Hace un año la OMS declaró el fin de la alarma mundial por la viruela del mono, ahora se la llama mpox. Hoy se declara una nueva alarma por el mismo virus; en realidad no es el mismo, es una variante de una rama diferente del árbol familiar del virus de la viruela (ya extinta).
La enfermedad surgió en la República Democrática del Congo (RDC) y se debe seguramente a consumo de animales silvestres que la portan, especialmente monos. La RDC es un país muy emproblemado. El año pasado, por ejemplo, hubo 300.000 casos de sarampión con 6.000 muertos, una enfermedad que en el mundo ha sido bien controlada hace años. Sus hospitales no dan abasto, hay un conflicto bélico interno muy cruel que ha producido casi siete millones de desplazados.
La alarma se dio no por la aparición de la variante allá, donde es endémica, sino porque aparecieron casos en el Reino Unido, Australia y Estados Unidos; es decir, ya se está dispersando por todo el mundo. A pesar de que esta variante produce una mortalidad mayor que la anterior, no es similar al covid-19, porque el contagio es mucho más difícil (solo por o de fluidos corporales) y entre los infectados sobrevive más del 99 %.
Pero aún tenemos fresca en la memoria la pandemia y sabemos que hay que ser prevenidos. Tener vacunas contra viruela (o unas nuevas) es importante, no para vacunación masiva sino para detener la expansión de brotes. Las medidas de prevención también serán diferentes: no será necesario el aislamiento; no habrá impacto en el trabajo ni en el estudio.

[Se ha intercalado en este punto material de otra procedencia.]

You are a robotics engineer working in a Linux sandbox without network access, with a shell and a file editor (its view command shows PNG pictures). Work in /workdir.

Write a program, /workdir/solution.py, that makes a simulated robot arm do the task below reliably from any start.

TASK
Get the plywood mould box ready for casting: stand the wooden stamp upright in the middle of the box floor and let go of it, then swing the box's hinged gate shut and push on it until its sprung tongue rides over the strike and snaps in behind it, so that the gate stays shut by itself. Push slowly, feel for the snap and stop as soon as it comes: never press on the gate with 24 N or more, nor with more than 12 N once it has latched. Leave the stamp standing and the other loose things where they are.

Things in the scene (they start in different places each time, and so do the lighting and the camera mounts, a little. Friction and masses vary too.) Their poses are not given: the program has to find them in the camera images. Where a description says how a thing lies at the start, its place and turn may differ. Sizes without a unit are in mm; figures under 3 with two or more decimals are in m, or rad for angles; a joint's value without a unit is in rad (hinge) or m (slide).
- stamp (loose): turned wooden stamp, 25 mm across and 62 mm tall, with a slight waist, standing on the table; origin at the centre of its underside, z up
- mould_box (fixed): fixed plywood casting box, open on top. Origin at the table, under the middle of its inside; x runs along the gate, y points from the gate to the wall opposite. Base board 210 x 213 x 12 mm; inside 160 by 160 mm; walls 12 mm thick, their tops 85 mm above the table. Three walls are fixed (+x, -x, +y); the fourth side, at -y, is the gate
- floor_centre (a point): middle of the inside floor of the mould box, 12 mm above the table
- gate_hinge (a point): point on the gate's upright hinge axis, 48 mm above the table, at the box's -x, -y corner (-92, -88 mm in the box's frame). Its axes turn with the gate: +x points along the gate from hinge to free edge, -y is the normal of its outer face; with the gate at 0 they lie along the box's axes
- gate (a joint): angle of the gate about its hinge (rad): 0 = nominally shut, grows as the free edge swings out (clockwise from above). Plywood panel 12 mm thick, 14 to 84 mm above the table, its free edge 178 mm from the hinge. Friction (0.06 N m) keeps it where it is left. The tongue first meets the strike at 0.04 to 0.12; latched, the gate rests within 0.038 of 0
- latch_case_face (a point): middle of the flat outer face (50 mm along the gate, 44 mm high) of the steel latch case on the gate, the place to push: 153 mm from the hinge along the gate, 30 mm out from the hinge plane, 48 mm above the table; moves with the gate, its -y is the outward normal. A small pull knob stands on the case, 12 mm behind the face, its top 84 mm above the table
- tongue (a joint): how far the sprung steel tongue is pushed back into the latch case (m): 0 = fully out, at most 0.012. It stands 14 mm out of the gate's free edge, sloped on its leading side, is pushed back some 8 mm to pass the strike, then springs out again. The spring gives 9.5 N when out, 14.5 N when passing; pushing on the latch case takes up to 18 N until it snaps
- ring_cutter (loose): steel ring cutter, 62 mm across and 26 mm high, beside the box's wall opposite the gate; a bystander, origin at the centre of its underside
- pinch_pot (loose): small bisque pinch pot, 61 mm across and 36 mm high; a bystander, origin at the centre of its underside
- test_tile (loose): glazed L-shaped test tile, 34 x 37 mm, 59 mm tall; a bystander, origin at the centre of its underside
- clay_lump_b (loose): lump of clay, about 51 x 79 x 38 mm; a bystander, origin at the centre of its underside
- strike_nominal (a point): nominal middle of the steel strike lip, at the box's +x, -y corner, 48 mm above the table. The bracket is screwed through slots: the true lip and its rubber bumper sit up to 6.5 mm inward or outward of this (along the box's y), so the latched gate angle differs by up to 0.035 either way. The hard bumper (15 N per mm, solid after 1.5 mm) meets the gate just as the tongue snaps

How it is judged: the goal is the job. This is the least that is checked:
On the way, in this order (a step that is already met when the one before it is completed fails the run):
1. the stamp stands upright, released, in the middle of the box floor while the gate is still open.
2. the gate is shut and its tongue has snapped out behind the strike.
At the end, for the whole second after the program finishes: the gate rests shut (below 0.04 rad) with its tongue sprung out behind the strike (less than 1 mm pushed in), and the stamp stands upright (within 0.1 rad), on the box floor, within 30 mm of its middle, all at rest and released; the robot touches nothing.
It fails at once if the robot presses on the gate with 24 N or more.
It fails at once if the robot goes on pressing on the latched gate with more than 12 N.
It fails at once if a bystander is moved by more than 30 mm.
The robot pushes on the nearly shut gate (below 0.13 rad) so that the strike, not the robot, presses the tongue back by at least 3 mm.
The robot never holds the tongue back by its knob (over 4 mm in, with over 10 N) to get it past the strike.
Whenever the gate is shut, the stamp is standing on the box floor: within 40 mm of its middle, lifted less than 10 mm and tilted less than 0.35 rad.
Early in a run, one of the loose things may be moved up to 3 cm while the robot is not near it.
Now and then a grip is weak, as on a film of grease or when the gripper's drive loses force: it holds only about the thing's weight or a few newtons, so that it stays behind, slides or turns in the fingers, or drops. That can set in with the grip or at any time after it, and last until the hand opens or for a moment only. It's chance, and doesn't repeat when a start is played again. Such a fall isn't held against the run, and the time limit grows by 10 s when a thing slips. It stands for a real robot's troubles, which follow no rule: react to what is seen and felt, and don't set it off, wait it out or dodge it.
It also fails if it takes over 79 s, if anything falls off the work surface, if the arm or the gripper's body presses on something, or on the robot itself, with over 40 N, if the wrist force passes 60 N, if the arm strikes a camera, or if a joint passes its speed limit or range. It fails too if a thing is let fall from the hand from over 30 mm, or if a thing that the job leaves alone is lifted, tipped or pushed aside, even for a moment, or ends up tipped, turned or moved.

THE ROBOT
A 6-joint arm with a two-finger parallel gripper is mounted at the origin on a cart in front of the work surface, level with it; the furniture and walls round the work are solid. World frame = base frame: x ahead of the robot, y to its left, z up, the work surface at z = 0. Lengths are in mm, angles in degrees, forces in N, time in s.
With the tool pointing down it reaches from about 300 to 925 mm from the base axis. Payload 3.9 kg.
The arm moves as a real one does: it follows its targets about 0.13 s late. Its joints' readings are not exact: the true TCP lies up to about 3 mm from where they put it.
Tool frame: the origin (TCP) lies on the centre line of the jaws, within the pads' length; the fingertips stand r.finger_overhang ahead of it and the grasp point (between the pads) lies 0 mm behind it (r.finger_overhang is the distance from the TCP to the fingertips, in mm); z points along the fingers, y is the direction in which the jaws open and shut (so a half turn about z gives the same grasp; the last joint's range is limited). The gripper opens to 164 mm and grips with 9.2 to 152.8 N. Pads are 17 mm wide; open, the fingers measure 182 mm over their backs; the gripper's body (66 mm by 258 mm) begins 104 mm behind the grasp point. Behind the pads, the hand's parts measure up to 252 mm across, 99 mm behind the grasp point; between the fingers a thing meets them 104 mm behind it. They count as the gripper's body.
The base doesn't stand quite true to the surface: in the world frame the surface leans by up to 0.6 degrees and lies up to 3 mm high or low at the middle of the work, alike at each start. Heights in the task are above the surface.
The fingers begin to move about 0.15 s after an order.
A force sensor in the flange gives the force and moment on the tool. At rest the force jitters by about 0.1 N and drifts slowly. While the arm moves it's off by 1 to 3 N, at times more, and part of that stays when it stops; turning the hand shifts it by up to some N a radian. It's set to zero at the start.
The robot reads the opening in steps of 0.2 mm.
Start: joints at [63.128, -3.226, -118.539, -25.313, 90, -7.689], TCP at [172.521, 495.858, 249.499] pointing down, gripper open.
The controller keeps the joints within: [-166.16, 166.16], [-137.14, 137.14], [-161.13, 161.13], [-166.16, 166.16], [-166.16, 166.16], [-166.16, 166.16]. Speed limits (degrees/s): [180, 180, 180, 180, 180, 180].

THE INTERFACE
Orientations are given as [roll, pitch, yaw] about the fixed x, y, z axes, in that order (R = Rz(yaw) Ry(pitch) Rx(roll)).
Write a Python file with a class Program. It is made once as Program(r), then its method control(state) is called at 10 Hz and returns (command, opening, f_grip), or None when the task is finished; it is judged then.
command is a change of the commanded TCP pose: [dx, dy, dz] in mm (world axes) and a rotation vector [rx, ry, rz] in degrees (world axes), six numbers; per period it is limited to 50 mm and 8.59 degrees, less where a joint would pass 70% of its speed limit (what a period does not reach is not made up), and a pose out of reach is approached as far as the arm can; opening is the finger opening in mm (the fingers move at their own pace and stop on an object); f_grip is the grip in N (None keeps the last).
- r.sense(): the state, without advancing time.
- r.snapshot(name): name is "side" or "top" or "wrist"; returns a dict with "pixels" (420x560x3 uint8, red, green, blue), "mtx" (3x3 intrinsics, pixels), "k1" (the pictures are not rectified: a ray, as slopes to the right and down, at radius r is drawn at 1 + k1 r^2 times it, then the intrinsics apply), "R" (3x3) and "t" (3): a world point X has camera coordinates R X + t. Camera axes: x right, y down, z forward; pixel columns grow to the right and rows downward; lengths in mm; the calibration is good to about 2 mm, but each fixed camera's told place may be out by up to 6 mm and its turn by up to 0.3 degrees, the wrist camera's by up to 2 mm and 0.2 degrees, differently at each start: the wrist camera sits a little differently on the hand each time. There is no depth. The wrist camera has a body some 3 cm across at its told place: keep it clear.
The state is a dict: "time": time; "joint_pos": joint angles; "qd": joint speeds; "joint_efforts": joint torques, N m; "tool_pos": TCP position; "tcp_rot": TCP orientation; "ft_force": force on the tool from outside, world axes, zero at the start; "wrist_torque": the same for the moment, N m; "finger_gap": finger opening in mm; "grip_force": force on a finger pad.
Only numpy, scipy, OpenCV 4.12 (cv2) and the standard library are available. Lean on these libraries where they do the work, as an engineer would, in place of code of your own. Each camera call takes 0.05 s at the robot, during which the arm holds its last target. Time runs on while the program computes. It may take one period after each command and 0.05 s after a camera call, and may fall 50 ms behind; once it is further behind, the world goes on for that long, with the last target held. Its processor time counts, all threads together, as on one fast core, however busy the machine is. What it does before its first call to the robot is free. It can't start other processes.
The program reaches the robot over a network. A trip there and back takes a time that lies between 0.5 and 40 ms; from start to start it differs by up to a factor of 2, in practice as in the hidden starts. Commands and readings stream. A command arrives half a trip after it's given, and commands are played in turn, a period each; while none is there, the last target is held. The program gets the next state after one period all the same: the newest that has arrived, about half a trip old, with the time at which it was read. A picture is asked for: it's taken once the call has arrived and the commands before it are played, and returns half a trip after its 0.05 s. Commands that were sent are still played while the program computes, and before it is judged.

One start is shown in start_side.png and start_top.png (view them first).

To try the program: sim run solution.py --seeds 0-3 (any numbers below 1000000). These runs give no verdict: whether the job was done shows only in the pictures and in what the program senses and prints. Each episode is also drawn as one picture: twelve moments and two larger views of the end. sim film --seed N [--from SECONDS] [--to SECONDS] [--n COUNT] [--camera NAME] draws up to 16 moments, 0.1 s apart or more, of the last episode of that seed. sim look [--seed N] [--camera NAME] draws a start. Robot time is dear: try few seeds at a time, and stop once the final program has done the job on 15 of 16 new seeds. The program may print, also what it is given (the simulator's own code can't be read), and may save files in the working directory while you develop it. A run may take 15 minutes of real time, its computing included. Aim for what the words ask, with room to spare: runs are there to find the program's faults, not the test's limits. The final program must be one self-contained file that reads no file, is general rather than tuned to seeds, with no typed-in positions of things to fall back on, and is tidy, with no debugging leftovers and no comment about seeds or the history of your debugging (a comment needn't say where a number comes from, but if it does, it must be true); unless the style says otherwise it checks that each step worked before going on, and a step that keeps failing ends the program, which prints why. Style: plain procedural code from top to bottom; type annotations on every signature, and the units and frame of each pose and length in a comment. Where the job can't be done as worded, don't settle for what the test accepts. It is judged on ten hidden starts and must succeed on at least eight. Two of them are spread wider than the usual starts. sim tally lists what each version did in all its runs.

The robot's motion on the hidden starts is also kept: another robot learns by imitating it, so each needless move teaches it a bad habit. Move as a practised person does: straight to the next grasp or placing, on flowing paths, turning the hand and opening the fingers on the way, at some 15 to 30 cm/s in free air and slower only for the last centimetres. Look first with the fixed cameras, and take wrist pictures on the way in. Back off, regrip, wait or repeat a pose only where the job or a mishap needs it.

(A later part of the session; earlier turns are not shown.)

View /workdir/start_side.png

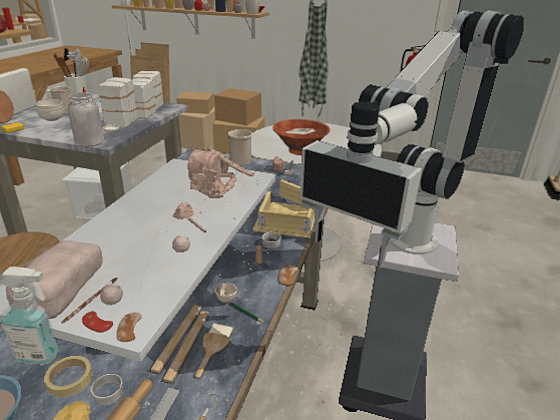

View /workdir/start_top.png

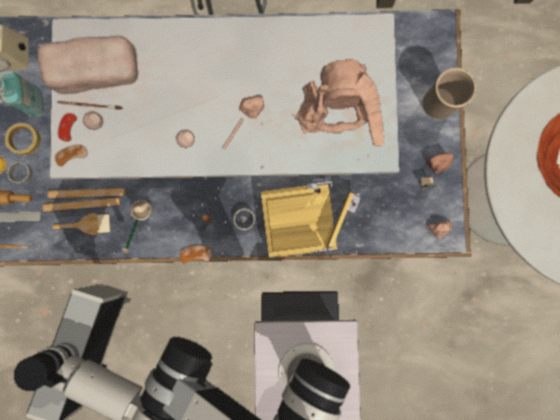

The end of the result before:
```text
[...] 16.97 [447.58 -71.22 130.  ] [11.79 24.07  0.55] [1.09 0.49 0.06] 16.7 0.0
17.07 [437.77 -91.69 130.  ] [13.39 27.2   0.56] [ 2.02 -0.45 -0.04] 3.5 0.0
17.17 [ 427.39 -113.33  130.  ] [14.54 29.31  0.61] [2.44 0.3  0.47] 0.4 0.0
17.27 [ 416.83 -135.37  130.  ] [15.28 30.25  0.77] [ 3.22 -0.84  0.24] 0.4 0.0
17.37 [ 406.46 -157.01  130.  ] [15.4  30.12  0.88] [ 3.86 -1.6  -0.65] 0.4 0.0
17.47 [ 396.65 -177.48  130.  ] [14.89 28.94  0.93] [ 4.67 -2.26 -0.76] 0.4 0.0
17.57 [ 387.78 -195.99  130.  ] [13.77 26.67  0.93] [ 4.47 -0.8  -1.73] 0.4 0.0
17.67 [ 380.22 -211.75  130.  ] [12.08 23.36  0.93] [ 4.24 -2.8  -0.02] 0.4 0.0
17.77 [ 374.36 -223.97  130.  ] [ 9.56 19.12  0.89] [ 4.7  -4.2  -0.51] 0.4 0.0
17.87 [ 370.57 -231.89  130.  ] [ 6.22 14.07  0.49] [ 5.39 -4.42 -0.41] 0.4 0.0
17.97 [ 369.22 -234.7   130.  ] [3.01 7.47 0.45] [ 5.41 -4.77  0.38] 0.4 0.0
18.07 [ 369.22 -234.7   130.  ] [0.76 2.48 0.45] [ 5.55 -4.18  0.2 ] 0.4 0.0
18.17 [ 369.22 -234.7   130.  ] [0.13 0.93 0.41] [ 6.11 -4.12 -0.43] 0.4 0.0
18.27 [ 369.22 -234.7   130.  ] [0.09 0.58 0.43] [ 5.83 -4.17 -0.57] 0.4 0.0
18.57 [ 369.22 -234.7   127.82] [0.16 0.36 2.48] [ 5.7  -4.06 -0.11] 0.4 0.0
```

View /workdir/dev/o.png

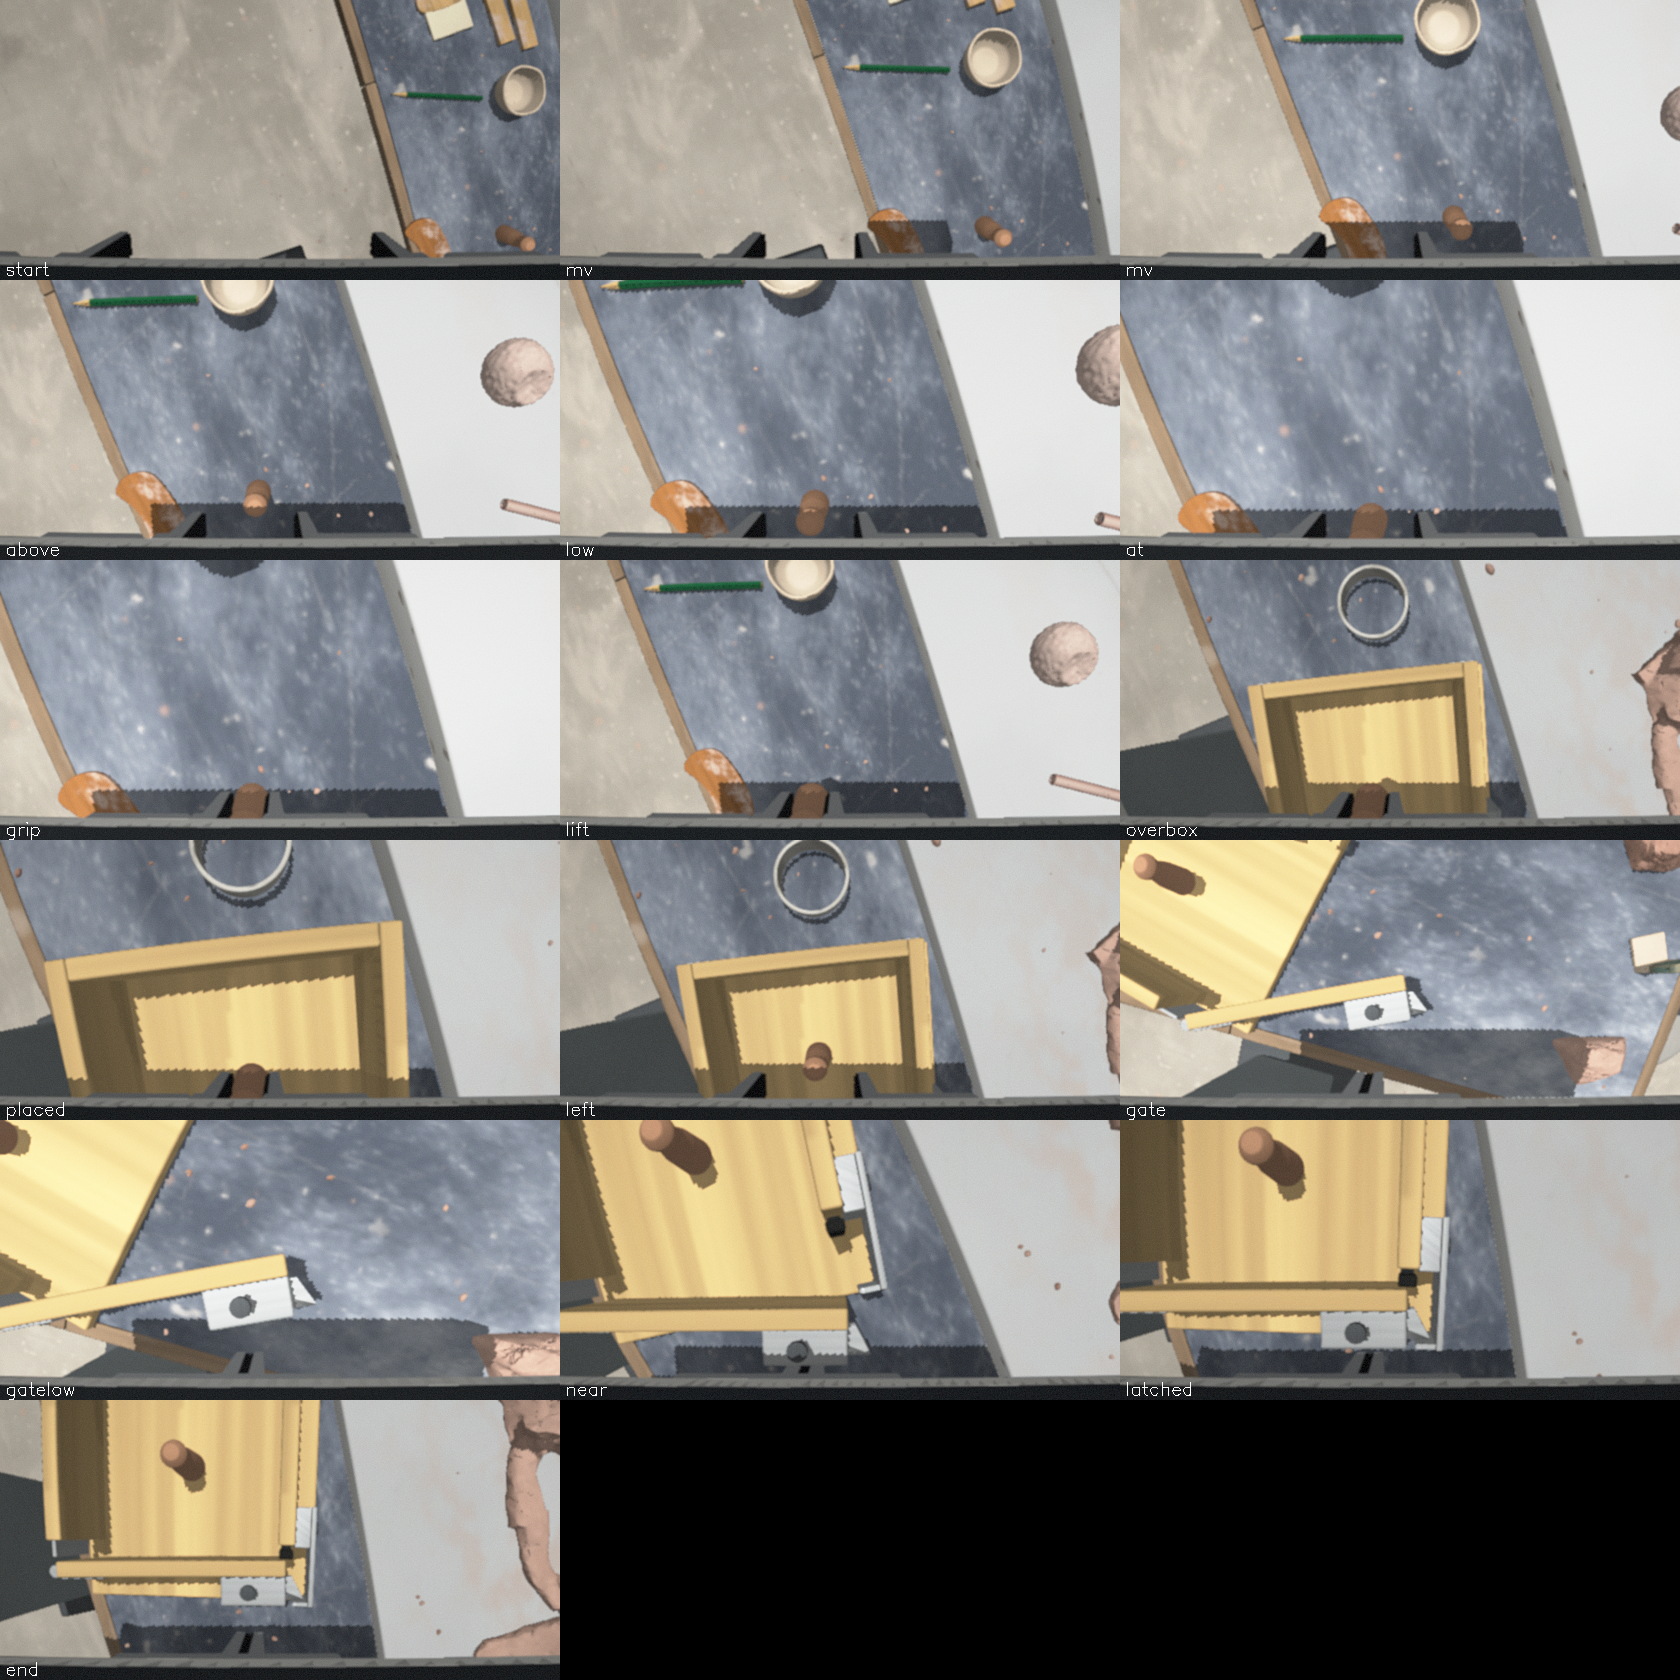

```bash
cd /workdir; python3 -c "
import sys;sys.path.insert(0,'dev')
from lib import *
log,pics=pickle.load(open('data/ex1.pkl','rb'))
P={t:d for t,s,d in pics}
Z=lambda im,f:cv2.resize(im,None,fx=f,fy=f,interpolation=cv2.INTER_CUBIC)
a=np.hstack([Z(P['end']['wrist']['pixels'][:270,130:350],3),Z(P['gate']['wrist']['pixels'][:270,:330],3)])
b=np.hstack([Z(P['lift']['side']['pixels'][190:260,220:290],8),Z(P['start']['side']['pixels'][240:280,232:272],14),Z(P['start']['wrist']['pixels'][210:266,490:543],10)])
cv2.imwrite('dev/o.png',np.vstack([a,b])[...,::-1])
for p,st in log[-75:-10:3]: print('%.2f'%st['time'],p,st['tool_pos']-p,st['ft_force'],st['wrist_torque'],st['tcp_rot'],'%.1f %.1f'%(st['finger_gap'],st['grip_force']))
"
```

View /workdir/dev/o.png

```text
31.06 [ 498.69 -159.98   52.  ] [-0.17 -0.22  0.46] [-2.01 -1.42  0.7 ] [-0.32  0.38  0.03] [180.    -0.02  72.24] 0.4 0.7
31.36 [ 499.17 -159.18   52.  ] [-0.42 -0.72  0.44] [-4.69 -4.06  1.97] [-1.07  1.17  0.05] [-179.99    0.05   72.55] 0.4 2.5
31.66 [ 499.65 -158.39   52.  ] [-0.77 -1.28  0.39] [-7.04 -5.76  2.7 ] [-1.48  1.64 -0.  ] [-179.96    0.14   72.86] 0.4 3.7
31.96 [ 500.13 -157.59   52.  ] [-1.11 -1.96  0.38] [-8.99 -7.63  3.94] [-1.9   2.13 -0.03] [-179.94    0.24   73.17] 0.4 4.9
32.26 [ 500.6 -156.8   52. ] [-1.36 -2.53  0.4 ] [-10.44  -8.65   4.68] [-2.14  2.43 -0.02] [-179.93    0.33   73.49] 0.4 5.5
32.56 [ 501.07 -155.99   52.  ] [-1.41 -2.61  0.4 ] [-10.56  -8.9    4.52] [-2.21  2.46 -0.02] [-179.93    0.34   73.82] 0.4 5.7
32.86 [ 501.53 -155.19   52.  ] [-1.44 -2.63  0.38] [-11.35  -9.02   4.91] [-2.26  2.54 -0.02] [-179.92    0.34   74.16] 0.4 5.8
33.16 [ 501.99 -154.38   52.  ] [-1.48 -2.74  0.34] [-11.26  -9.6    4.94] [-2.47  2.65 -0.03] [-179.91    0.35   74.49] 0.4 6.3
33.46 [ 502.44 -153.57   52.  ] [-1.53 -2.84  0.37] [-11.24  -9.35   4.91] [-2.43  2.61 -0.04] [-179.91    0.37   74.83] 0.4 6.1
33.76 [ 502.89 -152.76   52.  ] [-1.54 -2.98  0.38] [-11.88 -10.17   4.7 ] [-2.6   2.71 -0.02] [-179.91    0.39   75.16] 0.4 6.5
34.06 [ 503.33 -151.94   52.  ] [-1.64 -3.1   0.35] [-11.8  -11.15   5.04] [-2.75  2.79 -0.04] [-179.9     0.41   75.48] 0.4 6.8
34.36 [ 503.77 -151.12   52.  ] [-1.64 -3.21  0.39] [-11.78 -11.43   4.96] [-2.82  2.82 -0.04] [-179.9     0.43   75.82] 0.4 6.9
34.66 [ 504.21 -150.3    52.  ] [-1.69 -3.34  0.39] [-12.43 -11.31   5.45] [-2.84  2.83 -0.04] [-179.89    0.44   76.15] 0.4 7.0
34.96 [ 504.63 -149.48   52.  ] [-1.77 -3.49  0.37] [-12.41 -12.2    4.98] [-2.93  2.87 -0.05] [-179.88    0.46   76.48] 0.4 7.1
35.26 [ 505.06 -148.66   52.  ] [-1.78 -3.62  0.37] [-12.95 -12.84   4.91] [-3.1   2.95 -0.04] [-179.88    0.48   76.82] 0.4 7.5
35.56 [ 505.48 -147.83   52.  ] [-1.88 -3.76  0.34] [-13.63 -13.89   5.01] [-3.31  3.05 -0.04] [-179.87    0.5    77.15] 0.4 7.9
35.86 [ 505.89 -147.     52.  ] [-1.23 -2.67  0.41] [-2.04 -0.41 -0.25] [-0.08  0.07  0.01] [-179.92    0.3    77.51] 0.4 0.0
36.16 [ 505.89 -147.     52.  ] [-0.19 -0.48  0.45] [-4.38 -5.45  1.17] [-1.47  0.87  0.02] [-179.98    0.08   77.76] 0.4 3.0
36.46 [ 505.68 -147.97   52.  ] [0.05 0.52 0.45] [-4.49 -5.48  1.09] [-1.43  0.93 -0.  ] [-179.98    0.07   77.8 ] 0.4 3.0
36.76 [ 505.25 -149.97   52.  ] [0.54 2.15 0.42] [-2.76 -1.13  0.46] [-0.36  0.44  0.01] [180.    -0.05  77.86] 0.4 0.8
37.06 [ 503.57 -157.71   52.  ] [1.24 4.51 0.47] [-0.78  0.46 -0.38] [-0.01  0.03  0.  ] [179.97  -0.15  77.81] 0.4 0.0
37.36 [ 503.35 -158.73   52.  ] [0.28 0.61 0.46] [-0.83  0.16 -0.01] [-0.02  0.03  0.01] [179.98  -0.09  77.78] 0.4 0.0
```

Como es costumbre, ya hay teorías conspiratorias. Parece que la mente humana funciona automáticamente bajo la presunción de ‘crimen y castigo’. Una pandemia es un castigo, luego hay que descubrir cuál fue el crimen y quién lo cometió. Hay varias soluciones prefabricadas para escoger. Se puede inclinar uno por la historia de que hay transnacionales que ganan mucho con las vacunas y deben estar detrás del problema, bien sea por haber creado el virus, bien sea por haberse inventado algo que, en ‘verdad’, no existe.
Nos toca vivir apretados en grandes ciudades y nos contagiamos más; nos movilizamos rápidamente por tierra, mar y aire y transportamos alimentos de un lado al otro, y con esos movimientos, también a los virus.
Hoy la explicación más popular, políticamente correcta, es que somos nosotros, con nuestra civilización tecnológica, que irrumpimos en la naturaleza, tranquila e inofensiva ‘por naturaleza’, e indujimos los contagios. Tal vez haya algo de verdad, pero no esa tan simple.
Los virus existen posiblemente antes que los otros organismos (hay discusión al respecto). En la Tierra hay más virus que todos los organismos vivos. El virus es el ejemplo más puro de la evolución. Su único objetivo es multiplicarse. En forma natural muta, y las mutaciones que tienen más éxito en multiplicarse predominan.
Nuestra culpa consiste en haber hecho exactamente lo mismo, y gracias a la inteligencia que desarrollamos (también por evolución) somos ocho mil millones de individuos. Nos toca vivir apretados en grandes ciudades y nos contagiamos más; nos movilizamos rápidamente por tierra, mar y aire y transportamos alimentos de un lado al otro, y con esos movimientos, también a los virus.
Esa es nuestra única culpa real. La infección desde animales siempre existió, y antes de nosotros. El más antiguo antecesor de la influenza, por ejemplo, parece haber sido un virus del esturión (un pez que es un fósil viviente) que se desarrolló (el virus) hace 600 millones de años.
Cuando éramos cazadores y recolectores hace 10.000 años, nos infectábamos igual, pero esos grupos eran pequeños y aislados, lo peor que podía pasar (y pasaba) era que el grupo se extinguiera y con él la infección.
Haríamos bien en no abordar el problema buscando criminales, sino más bien desarrollando medios de defensa y control. Eso hacen los epidemiólogos y otros individuos de bata blanca en laboratorios y hospitales.